Sovereign grace? No chance of me being Aligned with that false doctrine. Advent? No chance of me being aligned with that false mob (assuming it indicates some form of SDA rubbish). But just because a group such as these preaches it does not make it wrong. Plainly, the only reasonable way to view the Bible is literally unless it plainly indicates otherwise. Any other way just means that you make up a meaning you like. The Bible means what it says and says what it means - including telling us by various mechanisms when it is using pictures or illustrations.

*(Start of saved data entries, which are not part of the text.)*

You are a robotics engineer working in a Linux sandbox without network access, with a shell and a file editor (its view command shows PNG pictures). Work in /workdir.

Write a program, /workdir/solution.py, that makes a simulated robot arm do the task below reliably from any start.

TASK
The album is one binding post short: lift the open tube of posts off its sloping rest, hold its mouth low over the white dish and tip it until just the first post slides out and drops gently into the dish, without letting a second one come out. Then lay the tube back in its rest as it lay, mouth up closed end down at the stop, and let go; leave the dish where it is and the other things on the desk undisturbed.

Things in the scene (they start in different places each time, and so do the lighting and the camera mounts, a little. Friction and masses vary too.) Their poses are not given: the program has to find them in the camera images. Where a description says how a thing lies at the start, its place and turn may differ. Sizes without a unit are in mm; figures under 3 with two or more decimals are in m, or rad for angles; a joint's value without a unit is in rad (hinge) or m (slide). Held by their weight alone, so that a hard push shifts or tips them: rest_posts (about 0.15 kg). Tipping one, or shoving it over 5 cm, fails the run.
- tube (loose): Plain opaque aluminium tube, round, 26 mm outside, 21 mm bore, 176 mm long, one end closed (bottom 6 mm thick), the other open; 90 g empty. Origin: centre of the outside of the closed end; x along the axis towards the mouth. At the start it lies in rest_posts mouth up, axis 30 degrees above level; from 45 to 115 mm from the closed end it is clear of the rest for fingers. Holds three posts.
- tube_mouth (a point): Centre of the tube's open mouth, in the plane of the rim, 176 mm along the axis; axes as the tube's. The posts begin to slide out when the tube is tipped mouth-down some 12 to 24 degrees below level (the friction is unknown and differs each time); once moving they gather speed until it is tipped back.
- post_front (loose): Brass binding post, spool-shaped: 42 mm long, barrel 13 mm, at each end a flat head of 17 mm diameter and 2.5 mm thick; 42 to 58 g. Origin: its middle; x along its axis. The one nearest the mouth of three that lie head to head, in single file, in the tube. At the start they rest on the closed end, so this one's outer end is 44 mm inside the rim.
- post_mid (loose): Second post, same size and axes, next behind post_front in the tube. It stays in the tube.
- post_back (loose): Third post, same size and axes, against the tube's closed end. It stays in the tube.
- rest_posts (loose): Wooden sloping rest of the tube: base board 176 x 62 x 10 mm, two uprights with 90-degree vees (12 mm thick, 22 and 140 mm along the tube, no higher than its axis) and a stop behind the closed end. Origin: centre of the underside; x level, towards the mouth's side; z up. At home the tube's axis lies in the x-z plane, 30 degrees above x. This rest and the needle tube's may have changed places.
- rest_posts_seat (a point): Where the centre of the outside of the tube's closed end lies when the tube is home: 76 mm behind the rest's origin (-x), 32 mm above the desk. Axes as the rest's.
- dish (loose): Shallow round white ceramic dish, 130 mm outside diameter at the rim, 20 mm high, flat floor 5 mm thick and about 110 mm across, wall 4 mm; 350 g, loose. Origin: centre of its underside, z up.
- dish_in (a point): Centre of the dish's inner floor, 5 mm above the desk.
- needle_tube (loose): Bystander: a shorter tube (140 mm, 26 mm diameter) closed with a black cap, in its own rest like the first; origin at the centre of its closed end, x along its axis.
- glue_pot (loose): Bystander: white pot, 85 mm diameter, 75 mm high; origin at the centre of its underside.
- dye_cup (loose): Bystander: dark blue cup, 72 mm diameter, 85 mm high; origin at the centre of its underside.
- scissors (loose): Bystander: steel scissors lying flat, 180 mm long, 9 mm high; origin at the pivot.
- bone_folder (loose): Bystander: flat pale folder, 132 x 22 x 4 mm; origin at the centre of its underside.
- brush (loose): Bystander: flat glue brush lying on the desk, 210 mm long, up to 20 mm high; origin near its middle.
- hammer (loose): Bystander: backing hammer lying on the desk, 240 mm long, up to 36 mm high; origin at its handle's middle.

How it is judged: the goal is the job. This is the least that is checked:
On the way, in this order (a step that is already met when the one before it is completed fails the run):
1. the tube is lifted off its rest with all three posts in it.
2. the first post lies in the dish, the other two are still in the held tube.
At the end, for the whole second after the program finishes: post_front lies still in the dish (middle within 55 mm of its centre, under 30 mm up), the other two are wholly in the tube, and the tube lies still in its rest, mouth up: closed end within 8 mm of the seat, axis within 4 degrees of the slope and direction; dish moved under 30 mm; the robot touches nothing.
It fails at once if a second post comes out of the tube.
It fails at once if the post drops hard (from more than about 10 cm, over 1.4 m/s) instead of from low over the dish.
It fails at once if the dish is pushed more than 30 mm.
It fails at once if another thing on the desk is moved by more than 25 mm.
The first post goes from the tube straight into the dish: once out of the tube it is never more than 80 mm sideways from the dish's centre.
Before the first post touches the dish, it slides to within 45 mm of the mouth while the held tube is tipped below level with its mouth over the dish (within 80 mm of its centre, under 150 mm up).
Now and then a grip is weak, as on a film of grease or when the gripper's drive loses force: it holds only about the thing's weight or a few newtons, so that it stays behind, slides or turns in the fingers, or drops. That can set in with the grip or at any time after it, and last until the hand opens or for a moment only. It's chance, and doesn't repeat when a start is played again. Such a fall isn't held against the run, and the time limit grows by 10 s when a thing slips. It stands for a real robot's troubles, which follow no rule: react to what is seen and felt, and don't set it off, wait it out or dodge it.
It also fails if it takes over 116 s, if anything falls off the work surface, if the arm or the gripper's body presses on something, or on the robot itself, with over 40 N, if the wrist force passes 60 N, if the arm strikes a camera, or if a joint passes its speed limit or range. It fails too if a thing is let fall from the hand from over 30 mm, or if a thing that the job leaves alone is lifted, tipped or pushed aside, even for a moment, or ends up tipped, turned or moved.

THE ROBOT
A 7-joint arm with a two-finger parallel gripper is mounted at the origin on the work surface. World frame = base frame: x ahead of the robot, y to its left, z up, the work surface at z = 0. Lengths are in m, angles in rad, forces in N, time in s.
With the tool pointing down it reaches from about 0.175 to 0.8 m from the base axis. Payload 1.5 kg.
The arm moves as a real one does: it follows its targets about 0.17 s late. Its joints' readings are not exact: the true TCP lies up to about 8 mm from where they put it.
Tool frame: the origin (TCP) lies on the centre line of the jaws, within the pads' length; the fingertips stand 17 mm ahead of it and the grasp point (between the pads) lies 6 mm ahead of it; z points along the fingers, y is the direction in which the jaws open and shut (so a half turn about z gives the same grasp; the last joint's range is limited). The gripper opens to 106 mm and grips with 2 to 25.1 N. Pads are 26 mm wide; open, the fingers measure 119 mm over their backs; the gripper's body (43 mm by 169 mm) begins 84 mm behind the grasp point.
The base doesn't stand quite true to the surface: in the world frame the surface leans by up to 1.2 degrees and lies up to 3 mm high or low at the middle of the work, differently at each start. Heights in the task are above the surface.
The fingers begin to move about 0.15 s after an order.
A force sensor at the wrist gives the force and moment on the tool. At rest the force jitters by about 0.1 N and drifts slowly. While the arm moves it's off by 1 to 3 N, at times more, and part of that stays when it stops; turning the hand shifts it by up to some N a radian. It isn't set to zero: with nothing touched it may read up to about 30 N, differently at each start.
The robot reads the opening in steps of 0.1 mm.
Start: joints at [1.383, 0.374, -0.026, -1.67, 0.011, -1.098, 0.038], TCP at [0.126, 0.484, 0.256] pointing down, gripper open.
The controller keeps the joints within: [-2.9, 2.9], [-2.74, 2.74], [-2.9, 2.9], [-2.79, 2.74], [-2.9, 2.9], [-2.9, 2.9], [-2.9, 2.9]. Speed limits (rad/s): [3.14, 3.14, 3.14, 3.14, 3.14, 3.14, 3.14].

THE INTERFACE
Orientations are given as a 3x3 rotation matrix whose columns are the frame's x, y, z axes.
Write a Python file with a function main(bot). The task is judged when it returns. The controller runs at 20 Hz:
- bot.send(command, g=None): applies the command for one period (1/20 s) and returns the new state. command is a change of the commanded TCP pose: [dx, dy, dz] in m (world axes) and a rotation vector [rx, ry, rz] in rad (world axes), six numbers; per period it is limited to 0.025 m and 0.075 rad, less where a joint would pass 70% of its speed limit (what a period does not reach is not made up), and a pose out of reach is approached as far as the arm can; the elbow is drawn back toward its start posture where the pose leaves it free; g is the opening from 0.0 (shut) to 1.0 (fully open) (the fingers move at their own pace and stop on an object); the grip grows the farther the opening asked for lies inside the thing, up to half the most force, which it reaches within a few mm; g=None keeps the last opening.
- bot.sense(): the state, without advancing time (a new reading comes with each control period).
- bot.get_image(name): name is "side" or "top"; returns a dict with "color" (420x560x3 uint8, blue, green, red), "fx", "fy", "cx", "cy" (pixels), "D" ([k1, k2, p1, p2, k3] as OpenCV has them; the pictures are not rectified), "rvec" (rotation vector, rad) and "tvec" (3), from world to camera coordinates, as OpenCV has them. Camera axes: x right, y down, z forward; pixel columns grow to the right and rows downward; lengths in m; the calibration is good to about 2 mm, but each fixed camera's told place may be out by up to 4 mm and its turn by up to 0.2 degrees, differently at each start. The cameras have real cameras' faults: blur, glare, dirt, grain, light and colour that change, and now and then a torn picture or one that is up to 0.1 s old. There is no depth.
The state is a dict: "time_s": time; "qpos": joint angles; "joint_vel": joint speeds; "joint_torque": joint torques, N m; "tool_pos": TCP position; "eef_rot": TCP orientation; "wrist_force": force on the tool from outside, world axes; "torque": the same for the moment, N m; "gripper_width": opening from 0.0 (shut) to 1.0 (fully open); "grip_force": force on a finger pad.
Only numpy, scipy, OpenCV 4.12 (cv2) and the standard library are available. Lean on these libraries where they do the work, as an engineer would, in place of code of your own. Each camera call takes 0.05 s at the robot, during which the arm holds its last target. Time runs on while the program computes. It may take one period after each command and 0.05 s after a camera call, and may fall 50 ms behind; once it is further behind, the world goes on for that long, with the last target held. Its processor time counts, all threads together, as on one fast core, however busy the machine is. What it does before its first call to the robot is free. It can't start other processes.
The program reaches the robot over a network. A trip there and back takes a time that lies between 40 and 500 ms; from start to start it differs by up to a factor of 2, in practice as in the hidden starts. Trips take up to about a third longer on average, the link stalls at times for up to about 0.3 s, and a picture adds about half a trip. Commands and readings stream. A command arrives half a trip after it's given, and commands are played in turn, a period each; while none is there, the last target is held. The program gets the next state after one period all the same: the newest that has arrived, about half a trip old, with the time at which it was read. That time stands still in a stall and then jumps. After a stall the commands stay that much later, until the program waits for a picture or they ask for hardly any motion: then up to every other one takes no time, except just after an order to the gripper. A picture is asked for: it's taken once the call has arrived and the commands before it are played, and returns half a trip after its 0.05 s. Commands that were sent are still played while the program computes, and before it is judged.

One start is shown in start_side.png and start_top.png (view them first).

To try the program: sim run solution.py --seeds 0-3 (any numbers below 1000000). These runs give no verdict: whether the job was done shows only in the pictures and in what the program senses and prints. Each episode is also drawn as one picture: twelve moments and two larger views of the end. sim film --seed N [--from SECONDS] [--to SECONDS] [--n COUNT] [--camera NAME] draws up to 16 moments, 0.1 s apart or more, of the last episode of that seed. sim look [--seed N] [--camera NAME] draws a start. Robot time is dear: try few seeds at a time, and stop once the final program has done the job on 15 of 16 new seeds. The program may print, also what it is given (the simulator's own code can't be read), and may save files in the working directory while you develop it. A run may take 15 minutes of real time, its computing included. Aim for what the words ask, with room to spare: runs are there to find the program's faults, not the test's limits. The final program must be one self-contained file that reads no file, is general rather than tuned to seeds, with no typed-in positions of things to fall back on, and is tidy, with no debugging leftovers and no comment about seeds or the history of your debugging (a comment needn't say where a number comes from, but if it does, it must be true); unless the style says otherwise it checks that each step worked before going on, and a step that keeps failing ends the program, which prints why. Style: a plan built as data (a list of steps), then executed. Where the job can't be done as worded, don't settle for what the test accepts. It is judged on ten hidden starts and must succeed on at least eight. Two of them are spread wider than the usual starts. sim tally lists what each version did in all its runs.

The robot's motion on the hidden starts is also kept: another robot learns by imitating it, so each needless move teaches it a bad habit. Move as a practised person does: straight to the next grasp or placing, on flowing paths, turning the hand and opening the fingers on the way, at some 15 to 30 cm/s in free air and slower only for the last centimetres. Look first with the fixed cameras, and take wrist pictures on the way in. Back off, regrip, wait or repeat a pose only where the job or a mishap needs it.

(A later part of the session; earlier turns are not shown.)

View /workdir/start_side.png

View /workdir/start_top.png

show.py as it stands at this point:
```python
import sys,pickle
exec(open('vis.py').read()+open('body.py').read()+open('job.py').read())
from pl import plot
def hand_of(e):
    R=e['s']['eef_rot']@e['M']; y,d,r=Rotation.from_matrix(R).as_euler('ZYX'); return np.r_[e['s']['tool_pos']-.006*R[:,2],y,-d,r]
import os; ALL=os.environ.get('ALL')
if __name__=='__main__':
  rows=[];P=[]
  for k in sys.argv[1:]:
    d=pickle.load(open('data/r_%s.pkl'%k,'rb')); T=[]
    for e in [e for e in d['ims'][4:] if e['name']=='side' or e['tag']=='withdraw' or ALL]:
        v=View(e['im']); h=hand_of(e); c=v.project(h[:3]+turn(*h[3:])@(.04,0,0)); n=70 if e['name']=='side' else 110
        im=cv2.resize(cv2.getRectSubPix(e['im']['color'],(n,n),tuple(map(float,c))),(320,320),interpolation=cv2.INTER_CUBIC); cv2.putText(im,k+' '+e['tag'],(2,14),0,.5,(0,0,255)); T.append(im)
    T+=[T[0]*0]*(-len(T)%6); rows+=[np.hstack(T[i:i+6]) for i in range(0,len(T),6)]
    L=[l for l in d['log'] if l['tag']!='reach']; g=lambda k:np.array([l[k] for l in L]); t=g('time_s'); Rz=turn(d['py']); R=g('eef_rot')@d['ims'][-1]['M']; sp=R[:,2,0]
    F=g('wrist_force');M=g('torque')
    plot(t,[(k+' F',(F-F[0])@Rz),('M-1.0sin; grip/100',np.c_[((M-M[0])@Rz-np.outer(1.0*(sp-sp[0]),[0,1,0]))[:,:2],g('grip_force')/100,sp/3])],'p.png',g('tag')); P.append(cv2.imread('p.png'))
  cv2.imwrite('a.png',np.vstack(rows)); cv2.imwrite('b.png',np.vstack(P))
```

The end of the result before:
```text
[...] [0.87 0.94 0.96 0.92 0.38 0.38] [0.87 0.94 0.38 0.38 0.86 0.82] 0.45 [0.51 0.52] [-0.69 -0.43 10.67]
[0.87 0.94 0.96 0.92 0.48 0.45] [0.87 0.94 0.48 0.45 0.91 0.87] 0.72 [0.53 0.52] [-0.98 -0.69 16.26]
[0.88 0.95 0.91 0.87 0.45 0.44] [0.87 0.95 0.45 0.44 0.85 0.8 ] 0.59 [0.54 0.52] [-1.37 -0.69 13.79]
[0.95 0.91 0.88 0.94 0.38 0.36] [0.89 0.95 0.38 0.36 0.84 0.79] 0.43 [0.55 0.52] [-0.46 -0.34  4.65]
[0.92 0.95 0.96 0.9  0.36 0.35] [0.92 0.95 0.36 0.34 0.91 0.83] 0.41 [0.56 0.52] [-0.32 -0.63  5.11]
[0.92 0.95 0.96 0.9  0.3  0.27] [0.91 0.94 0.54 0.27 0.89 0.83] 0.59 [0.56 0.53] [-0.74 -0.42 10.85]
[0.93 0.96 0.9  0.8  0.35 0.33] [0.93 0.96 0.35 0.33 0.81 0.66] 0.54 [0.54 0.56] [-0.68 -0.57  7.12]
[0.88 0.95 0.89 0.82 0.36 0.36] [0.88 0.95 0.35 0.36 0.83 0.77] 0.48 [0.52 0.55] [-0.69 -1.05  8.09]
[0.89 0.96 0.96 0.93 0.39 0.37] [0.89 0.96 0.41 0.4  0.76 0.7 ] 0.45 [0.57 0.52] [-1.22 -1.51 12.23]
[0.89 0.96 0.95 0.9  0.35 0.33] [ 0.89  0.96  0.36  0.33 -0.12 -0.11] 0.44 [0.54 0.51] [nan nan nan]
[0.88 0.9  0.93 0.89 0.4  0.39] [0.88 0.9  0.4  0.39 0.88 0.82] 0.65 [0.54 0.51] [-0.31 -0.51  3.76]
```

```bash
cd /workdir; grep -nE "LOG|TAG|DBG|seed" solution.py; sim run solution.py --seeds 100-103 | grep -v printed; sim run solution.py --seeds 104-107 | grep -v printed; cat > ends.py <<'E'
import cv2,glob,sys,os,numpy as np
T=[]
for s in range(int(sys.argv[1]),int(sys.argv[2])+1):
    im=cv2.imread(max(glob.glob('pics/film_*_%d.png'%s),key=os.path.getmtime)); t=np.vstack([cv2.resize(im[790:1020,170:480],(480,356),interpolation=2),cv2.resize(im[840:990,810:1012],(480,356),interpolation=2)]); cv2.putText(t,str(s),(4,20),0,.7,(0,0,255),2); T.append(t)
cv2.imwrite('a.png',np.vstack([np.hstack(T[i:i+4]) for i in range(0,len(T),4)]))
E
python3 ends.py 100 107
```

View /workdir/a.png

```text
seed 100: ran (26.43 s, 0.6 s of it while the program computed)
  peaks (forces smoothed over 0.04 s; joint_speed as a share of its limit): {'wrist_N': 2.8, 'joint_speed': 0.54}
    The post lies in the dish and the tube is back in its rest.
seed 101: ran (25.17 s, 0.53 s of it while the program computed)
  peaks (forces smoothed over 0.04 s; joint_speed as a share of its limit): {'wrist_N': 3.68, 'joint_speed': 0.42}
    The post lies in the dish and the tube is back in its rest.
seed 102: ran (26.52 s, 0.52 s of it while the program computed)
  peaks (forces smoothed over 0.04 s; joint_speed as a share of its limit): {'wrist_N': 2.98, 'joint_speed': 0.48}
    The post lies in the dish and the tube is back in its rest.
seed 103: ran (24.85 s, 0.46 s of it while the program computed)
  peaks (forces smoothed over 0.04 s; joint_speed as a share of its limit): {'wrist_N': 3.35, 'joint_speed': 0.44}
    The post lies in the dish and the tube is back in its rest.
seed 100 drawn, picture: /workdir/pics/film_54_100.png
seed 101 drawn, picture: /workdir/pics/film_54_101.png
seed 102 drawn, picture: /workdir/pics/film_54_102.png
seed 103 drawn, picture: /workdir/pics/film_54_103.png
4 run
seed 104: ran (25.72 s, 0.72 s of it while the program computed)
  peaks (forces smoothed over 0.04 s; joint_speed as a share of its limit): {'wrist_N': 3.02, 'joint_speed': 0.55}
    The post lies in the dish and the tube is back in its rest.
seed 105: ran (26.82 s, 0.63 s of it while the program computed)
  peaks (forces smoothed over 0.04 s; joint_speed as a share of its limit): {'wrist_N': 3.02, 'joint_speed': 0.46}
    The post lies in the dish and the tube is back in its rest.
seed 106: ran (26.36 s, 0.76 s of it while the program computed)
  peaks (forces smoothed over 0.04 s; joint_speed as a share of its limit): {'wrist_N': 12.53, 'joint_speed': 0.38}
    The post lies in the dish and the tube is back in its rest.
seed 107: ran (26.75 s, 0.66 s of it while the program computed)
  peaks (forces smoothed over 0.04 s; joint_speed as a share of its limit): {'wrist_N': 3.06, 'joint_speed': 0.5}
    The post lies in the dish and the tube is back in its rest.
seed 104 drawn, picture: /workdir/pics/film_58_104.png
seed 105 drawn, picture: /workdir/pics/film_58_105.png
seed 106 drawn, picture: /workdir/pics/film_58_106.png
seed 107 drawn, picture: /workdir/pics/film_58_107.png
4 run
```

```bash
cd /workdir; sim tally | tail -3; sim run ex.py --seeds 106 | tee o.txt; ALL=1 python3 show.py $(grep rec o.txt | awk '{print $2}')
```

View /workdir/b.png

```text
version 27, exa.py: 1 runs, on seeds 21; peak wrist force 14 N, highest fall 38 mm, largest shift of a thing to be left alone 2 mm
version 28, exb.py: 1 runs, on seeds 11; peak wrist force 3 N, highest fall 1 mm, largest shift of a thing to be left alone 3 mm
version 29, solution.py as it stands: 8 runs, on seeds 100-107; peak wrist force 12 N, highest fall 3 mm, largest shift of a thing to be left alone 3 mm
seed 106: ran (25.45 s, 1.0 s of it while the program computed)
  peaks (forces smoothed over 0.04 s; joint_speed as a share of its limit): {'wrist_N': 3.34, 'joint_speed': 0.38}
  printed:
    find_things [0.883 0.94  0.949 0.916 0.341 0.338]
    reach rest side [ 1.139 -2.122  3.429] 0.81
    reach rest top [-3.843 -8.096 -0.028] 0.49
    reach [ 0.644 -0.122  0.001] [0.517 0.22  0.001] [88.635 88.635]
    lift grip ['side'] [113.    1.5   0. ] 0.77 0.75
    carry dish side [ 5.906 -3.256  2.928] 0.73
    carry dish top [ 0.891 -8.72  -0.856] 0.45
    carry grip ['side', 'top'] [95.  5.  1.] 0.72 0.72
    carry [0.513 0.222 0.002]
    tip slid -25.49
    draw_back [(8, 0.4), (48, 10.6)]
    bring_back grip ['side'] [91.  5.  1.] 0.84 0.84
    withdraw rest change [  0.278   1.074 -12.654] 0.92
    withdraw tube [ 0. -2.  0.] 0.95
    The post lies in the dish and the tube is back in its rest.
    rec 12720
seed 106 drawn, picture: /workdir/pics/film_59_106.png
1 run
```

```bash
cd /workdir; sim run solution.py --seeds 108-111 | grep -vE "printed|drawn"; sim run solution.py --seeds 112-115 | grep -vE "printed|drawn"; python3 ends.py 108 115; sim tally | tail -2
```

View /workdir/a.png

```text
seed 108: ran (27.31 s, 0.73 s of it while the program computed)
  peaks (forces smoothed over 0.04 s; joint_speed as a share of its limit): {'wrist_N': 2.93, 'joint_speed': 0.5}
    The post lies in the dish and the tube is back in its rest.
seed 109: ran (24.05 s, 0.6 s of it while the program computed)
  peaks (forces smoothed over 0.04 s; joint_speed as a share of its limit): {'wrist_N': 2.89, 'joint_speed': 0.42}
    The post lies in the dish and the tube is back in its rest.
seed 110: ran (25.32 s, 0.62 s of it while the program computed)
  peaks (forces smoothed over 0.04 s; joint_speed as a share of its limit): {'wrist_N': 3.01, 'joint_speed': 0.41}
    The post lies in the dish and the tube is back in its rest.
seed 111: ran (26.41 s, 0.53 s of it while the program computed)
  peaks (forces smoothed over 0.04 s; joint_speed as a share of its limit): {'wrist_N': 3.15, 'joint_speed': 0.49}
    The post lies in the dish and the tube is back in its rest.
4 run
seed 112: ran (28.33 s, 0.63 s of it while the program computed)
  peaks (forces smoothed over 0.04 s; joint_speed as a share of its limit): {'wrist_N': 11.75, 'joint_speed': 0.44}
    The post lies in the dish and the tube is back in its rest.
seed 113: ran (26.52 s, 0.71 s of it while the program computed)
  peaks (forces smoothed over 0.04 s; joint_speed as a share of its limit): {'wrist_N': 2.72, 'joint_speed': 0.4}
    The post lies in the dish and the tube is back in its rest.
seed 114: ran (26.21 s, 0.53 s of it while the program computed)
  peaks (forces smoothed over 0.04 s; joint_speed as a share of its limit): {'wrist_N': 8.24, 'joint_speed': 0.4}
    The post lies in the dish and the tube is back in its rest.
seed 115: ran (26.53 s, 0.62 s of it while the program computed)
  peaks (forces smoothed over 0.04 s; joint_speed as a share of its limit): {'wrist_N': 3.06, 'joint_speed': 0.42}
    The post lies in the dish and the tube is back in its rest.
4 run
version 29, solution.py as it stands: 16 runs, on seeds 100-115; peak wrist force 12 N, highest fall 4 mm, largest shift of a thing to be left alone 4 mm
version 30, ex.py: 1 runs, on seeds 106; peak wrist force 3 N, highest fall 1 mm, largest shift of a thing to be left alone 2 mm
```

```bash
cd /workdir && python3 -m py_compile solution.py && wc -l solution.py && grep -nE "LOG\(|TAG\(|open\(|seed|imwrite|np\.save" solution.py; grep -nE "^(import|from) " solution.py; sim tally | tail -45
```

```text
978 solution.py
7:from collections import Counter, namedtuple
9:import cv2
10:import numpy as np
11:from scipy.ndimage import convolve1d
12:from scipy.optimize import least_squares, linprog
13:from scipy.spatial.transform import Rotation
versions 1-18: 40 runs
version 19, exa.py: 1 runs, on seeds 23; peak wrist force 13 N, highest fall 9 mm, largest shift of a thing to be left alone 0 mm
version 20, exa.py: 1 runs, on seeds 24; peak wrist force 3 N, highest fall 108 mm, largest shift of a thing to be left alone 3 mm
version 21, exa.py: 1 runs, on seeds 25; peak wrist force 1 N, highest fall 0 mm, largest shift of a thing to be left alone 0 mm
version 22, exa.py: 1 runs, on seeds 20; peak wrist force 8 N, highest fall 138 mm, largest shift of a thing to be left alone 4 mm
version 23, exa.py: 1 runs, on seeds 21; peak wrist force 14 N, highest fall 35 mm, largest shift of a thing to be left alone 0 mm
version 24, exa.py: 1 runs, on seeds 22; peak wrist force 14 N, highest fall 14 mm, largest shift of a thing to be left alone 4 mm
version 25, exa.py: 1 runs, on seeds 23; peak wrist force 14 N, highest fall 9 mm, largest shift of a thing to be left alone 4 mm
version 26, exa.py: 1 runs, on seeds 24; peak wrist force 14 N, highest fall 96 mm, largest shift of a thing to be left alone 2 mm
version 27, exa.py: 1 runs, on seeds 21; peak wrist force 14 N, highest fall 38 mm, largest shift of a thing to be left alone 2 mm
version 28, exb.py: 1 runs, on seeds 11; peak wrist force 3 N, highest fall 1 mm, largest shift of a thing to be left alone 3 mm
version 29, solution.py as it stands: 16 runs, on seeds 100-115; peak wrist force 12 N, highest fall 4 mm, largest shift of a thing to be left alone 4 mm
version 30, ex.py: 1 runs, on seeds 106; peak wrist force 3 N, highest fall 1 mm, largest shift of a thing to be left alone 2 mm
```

I've got no idea what SGAT is but I certainly believe that every part of the Bible it taken literally unless there is clear biblical indication otherwise. It is not enough just think "well that's impossible so it must imagery". It is not possible for a man to rise from the dead, but Jesus raised from the dead in a literal, physical body. The text must in some way indicate it is a picture, illustration, or likeness, or it is to be taken literally.
No it doesn't - it is literal unless it tells you it isn't. There is no guesswork. When Jesus says "I am the vine, ye are the branches" there is no guessing whether it is literal or illustration. The Bible is clear on this point - in the example of the 70 weeks it is obvious that it is not 70 weeks of days as the Biblical record simply doesn't work with 70 weeks of days. If you investigate the Biblical record you find that 70 weeks of years fit perfectly. No guesswork. To interpret the Bible any way other than literally unless it indicates otherwise is to leave it to guesswork. The Bible tells you when it is not literal.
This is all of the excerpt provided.